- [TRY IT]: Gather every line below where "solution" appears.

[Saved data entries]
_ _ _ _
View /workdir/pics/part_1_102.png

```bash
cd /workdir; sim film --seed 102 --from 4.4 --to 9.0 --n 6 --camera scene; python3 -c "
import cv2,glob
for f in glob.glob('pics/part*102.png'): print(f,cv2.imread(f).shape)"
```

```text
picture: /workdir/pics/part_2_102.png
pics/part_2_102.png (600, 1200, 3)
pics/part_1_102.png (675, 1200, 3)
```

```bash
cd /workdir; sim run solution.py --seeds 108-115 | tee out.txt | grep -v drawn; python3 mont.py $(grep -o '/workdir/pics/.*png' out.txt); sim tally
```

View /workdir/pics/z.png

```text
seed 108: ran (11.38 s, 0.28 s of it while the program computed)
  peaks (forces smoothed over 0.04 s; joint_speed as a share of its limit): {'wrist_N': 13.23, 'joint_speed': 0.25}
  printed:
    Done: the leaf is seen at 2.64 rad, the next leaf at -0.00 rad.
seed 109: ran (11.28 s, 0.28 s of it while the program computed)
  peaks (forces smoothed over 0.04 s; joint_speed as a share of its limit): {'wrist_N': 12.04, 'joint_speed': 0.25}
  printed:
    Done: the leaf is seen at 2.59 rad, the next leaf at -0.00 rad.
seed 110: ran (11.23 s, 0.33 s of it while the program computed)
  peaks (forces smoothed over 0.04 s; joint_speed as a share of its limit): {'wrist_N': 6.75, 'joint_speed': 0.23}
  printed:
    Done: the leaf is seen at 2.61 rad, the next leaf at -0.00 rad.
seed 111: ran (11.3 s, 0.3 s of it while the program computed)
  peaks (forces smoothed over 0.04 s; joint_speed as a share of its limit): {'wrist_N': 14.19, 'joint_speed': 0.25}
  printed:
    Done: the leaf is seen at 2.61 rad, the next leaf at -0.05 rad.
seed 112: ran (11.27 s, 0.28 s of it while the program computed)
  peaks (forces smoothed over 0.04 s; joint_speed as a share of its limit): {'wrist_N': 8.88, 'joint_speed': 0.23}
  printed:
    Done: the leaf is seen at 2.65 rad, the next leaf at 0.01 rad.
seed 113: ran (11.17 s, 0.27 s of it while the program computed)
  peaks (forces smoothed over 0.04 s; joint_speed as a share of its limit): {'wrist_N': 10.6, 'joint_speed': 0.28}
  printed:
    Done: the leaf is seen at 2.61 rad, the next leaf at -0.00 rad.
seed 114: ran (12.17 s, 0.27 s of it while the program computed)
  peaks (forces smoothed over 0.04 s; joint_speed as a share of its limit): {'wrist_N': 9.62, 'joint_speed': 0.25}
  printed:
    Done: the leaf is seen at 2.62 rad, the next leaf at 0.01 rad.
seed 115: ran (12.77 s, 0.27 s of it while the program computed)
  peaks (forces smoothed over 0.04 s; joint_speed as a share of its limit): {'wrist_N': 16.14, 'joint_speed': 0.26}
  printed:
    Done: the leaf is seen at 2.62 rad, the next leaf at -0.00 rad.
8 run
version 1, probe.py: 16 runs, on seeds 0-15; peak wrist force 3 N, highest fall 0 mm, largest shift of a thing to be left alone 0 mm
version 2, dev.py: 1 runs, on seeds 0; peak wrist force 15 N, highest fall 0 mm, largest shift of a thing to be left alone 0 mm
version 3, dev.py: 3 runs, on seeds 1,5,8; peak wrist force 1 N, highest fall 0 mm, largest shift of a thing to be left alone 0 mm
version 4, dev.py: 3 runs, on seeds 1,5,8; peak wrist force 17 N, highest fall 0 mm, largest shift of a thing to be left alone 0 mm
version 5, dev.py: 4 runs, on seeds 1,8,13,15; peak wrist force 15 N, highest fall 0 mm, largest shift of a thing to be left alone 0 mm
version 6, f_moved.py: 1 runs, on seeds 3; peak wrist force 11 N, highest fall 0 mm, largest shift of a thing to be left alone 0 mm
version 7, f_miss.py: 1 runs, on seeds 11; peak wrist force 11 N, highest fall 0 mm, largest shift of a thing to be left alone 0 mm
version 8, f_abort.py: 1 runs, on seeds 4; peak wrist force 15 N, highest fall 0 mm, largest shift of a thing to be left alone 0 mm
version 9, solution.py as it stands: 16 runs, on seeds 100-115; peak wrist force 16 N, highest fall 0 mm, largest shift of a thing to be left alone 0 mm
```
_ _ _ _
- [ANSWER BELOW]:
cd /workdir; sim run solution.py --seeds 108-115 | tee out.txt | grep -v drawn; python3 mont.py $(grep -o '/workdir/pics/.*png' out.txt); sim tally
version 9, solution.py as it stands: 16 runs, on seeds 100-115; peak wrist force 16 N, highest fall 0 mm, largest shift of a thing to be left alone 0 mm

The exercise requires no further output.